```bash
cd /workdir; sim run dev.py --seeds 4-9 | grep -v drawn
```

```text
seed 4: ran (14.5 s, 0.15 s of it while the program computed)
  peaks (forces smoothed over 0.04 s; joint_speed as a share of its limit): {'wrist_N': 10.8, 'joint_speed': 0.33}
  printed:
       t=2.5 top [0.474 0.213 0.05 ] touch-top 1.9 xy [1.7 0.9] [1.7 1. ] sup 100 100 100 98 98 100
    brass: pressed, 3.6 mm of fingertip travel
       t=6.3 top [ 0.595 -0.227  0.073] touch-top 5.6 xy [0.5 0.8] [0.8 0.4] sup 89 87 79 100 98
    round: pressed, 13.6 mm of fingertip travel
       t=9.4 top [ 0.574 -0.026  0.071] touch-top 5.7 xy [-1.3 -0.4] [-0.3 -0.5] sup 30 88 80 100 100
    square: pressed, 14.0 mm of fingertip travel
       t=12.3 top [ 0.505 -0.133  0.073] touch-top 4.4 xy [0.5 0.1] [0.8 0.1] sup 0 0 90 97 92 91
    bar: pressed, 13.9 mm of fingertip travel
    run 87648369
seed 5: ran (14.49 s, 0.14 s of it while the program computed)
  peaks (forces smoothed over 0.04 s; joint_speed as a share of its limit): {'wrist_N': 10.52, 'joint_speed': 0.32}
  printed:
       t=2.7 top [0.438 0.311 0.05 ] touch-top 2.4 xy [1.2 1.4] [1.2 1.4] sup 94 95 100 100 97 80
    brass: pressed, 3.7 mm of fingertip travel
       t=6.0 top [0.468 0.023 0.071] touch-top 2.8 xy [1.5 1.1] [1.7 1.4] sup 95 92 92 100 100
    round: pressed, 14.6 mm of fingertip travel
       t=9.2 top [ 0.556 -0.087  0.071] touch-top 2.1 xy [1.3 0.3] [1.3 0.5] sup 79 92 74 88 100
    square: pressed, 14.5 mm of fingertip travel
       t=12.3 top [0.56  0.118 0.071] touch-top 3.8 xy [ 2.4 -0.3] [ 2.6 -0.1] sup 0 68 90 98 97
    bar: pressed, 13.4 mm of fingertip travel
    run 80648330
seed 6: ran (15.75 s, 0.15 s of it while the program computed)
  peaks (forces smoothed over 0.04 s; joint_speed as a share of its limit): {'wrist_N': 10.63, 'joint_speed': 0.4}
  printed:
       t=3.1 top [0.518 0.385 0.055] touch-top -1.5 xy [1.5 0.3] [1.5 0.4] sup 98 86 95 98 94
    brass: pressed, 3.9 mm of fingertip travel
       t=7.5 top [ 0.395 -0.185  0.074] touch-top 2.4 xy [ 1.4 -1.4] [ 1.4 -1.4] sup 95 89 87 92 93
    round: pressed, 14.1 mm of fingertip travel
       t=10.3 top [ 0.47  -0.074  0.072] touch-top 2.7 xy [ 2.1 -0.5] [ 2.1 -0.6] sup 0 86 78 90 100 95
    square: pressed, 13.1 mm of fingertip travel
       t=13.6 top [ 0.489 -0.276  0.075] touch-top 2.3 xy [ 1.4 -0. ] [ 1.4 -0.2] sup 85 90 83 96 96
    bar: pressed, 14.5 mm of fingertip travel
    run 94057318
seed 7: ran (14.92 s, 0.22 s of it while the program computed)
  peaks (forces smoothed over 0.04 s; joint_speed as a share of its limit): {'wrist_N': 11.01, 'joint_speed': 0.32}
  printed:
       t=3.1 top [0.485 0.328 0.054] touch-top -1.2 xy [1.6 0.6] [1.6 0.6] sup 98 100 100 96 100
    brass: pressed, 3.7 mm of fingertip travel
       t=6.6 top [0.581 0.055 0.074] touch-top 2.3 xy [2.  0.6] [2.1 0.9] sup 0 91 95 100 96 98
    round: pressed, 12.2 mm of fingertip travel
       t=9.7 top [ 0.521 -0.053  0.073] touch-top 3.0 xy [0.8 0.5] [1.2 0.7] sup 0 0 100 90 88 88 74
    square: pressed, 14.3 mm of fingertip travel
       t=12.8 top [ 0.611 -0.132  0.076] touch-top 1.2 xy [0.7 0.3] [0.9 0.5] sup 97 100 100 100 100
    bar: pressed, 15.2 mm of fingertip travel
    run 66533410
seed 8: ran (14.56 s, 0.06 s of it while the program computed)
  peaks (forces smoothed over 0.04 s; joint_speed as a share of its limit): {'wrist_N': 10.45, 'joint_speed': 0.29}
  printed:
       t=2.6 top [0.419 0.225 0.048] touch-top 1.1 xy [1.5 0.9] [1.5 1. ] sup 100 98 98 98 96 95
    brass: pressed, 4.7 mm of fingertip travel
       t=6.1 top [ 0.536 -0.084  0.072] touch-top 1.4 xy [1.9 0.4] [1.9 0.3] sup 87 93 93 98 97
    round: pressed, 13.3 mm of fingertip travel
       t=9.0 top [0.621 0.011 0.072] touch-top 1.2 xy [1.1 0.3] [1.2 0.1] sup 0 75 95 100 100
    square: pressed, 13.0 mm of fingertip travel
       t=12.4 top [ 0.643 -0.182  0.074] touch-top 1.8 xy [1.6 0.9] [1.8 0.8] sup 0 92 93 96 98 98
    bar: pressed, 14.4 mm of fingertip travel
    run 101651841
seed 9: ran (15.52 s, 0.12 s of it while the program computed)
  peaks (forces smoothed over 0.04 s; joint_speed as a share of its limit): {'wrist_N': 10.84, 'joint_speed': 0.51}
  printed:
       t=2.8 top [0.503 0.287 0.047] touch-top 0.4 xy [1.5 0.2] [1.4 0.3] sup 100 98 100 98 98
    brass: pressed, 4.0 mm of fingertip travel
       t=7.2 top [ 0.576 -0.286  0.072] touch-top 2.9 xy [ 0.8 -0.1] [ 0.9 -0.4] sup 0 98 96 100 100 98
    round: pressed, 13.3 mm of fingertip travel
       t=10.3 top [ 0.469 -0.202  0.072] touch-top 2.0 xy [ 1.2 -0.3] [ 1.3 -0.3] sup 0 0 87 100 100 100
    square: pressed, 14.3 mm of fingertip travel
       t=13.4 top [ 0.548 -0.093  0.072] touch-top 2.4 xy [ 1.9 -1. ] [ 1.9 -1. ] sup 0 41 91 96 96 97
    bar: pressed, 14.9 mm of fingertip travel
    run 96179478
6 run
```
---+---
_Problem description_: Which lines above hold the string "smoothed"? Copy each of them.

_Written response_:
  peaks (forces smoothed over 0.04 s; joint_speed as a share of its limit): {'wrist_N': 10.8, 'joint_speed': 0.33}
  peaks (forces smoothed over 0.04 s; joint_speed as a share of its limit): {'wrist_N': 10.52, 'joint_speed': 0.32}
  peaks (forces smoothed over 0.04 s; joint_speed as a share of its limit): {'wrist_N': 10.63, 'joint_speed': 0.4}
  peaks (forces smoothed over 0.04 s; joint_speed as a share of its limit): {'wrist_N': 11.01, 'joint_speed': 0.32}
  peaks (forces smoothed over 0.04 s; joint_speed as a share of its limit): {'wrist_N': 10.45, 'joint_speed': 0.29}
  peaks (forces smoothed over 0.04 s; joint_speed as a share of its limit): {'wrist_N': 10.84, 'joint_speed': 0.51}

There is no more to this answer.